La parte anteriore delle cosce è invece costituito da  neoprene “Super Float” da 4,00 mm. Un neoprene compatto ad alta densità con componente iper galleggiante per agevolare la spinta propulsiva delle gambe.

Mentre dal ginocchio sino al collo del piede e dalle braccia al polso, con relativo cavo ascellare, la muta presenta un tessuto “Skin U.T.” da 0,3 mm. Altamente tecnico per ottimizzare e facilitare il movimento d’entrambi gli arti durante il nuoto.

Tutta la superficie esterna è in “Dolphin Speed”, special PU coated ad alta scorrevolezza e particolarmente resistente ad abrasioni da contatto.

Mentre nelle parti terminali di chiusura quali polsi, caviglie e collo, è stato inserito un tessuto denominato “Aqua Seal 0,3 mm”, un “Acqua Stop” di nuova concezione per una perfetta tenuta stagna delle giunzioni senza limitare tuttavia l’elasticità.

Un grande impegno è stato messo nella realizzazione di un sistema che permetta di saldare fra loro i vari spessori conferendo soprattutto una necessaria resistenza.

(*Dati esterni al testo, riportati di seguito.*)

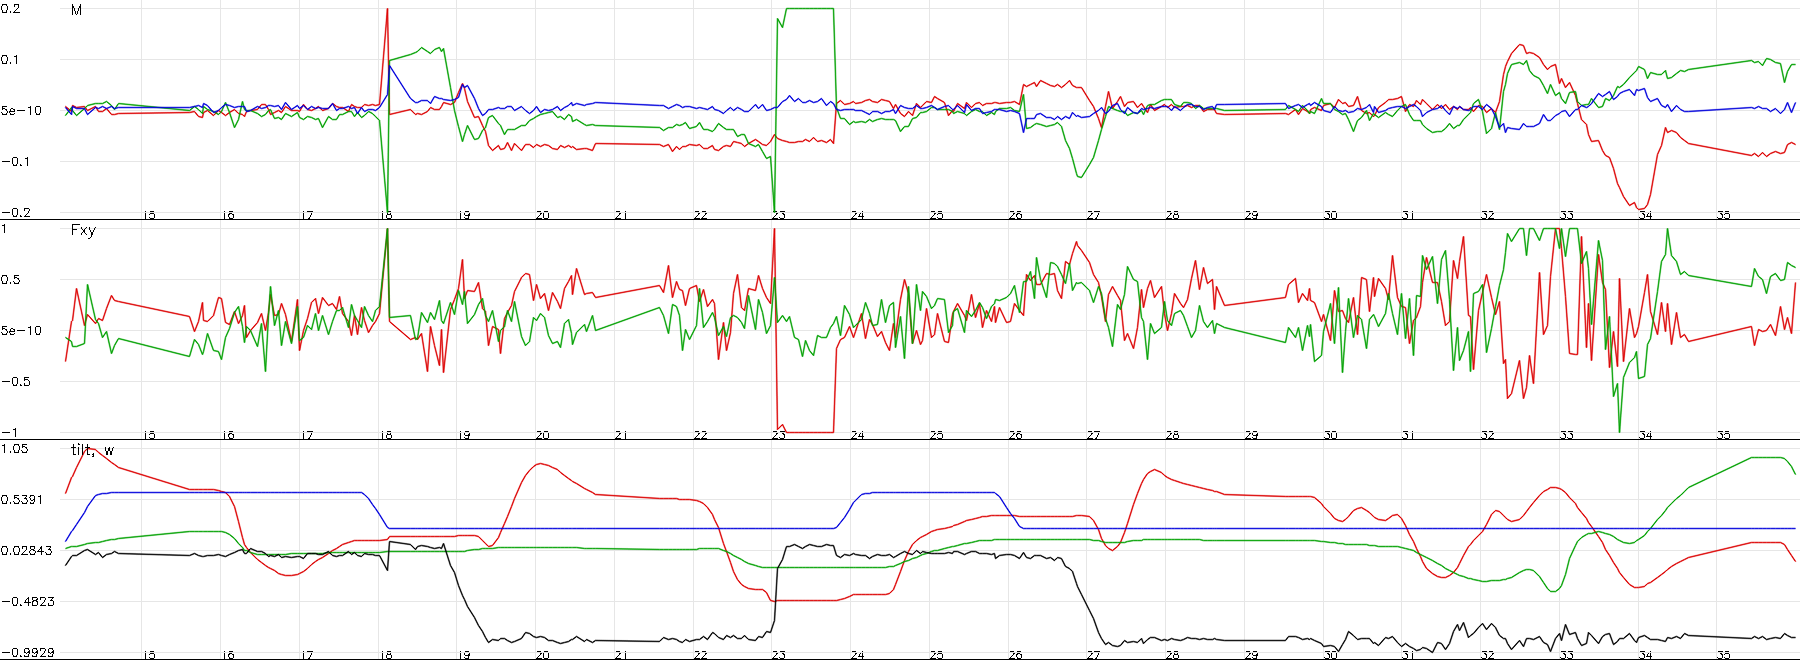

L’abitudine a infilarsi mute in neoprene in spaccato/liscio interno/esterno rende molto cauti le prime volte alla vestizione, certi che al primo errore la muta si divida in due parti, cosa che invece (fortunatamente) non avviene e che, una volta compresa la vera natura elastica della muta, permette di indossarla davvero con relativa facilità riuscendo anche a chiudere la cerniera posteriore da soli.

Alla prima prova in acqua si avverte subito una leggera spinta positiva che permette di assumere una posizione corretta alle gambe e di conseguenza all’intera nuotata.

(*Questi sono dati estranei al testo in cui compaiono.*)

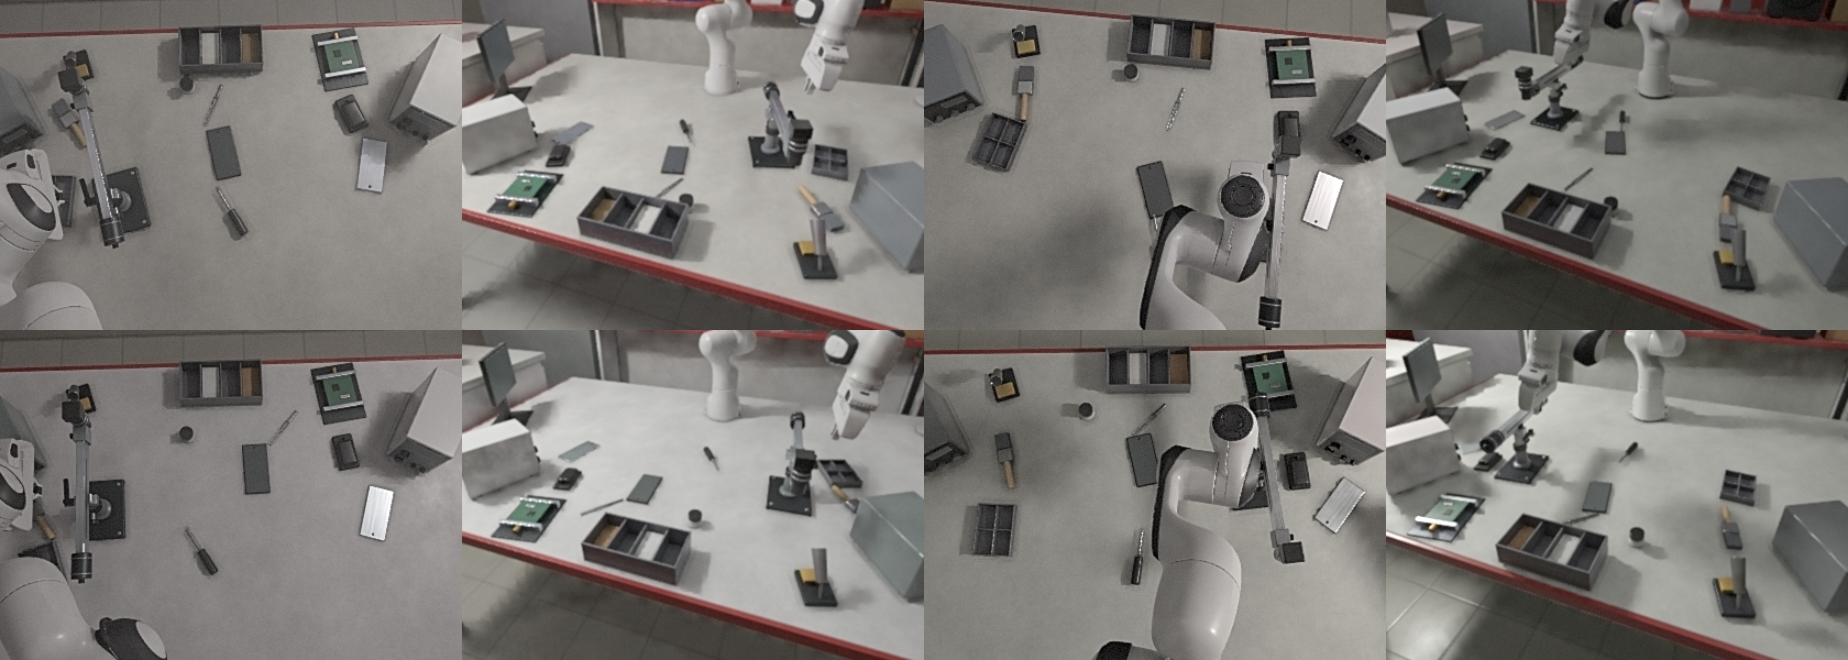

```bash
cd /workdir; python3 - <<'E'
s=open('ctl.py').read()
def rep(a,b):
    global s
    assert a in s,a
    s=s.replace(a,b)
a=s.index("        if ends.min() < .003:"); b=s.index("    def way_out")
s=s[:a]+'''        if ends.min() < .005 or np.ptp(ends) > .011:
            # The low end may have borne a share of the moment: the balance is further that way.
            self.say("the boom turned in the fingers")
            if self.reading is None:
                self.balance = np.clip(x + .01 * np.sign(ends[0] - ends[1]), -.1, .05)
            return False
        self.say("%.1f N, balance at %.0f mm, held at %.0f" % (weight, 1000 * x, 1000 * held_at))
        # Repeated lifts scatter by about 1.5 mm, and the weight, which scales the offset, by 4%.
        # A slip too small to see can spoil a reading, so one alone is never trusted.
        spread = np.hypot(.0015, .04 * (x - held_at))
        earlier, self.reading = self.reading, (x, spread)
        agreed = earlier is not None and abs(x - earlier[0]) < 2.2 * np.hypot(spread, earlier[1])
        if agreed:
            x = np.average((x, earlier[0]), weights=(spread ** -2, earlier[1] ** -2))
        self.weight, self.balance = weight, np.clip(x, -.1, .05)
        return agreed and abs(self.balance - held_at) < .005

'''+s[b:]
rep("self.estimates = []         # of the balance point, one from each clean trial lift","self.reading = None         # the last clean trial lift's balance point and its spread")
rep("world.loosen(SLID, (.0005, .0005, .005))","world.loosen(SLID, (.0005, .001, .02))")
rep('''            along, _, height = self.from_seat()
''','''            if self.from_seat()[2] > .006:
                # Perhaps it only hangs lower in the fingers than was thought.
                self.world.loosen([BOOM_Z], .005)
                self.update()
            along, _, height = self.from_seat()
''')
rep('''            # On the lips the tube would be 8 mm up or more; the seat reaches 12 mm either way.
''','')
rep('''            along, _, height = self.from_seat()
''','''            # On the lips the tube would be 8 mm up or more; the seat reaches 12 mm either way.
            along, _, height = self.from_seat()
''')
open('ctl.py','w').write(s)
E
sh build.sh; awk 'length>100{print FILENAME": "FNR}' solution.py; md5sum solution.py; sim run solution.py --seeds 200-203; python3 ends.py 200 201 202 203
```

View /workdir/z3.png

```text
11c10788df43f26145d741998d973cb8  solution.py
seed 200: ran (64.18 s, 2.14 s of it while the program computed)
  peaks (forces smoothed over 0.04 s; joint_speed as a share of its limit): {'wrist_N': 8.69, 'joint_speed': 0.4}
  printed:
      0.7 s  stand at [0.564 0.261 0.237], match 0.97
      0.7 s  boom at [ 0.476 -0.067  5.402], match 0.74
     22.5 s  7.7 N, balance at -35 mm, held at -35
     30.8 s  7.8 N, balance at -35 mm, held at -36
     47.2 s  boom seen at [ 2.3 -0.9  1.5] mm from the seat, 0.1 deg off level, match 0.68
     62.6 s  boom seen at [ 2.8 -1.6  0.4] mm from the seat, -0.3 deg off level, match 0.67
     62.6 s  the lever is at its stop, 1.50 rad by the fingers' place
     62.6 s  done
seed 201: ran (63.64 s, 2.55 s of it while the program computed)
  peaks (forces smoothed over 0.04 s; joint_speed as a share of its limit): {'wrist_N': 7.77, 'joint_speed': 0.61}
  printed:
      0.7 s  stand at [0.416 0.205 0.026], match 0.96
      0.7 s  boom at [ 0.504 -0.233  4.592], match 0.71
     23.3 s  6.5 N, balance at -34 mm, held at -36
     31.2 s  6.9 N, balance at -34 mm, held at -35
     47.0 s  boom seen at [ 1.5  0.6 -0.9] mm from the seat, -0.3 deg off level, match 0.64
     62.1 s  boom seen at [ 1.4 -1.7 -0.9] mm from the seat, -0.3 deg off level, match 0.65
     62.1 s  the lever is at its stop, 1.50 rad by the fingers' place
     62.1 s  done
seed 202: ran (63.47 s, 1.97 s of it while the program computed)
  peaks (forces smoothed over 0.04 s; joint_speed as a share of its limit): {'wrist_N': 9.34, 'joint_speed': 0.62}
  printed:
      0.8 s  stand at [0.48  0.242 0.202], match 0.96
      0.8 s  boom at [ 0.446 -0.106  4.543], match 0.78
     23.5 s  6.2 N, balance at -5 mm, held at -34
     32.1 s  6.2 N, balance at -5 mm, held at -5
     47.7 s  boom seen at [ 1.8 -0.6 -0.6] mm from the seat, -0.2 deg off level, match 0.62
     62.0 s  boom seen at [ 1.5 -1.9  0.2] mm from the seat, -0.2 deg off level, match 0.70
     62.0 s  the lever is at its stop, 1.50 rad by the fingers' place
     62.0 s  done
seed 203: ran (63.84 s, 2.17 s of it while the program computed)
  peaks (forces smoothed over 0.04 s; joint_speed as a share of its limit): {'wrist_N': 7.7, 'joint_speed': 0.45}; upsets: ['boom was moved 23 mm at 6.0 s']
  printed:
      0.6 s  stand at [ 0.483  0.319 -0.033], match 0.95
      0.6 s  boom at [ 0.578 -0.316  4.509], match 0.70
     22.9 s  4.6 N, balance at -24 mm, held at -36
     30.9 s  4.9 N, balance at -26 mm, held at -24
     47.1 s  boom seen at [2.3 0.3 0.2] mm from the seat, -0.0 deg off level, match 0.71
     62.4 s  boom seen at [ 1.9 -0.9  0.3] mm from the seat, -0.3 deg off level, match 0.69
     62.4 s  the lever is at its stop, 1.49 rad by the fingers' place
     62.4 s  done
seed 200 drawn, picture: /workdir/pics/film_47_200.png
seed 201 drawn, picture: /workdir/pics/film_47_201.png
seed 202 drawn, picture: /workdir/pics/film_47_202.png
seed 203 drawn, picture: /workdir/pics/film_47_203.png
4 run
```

Anche il tessuto elastico nelle braccia non limita assolutamente il movimento della bracciata, riuscendo così nell’intento di offrire protezione termica (e perché no, anche dalle meduse), senza andare minimamente ad ostacolare la prestazione o le sensazioni della nuotata.

Sulla resa è evidente: ho coperto la medesima distanza dell’allenamento in acque libere in un 30% in meno del tempo e con uno stato di forma nettamente inferiore a quello abituale.

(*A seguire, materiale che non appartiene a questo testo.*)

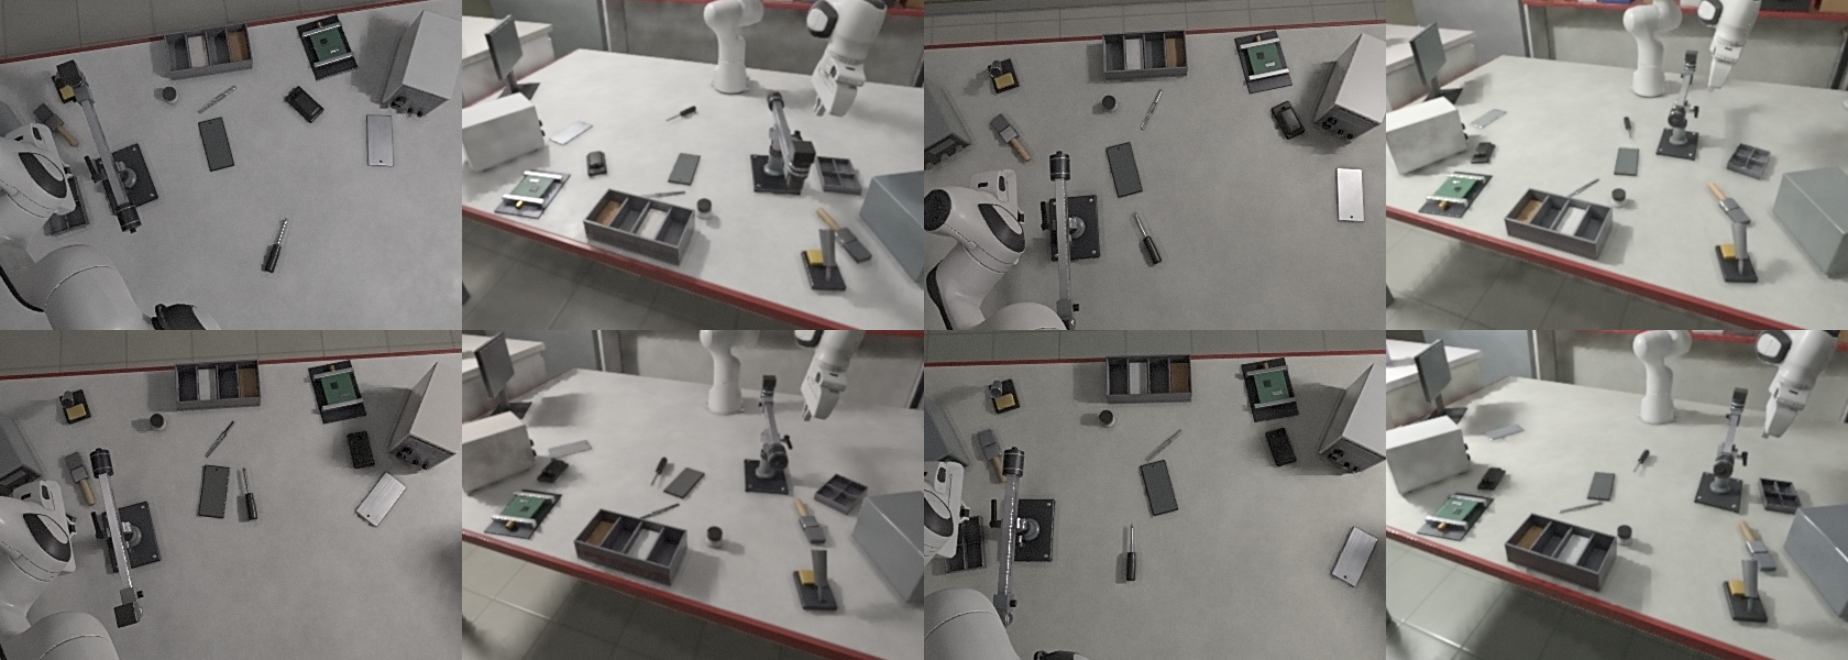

Anche nei tuffi in apnea, sebbene per i più freddolosi sicuramente non è adatta, offre ottime prestazioni, soprattutto nell’assetto costante senza pinne, dove, appunto, la libertà di movimento per braccia e gambe è davvero massima.

Alla Salvimar davvero un 8+ per questa muta che, ad oggi, rientra sicuramente nel “top gamma”, offrendo anche uno dei migliori rapporti “qualità/prezzo” sul mercato.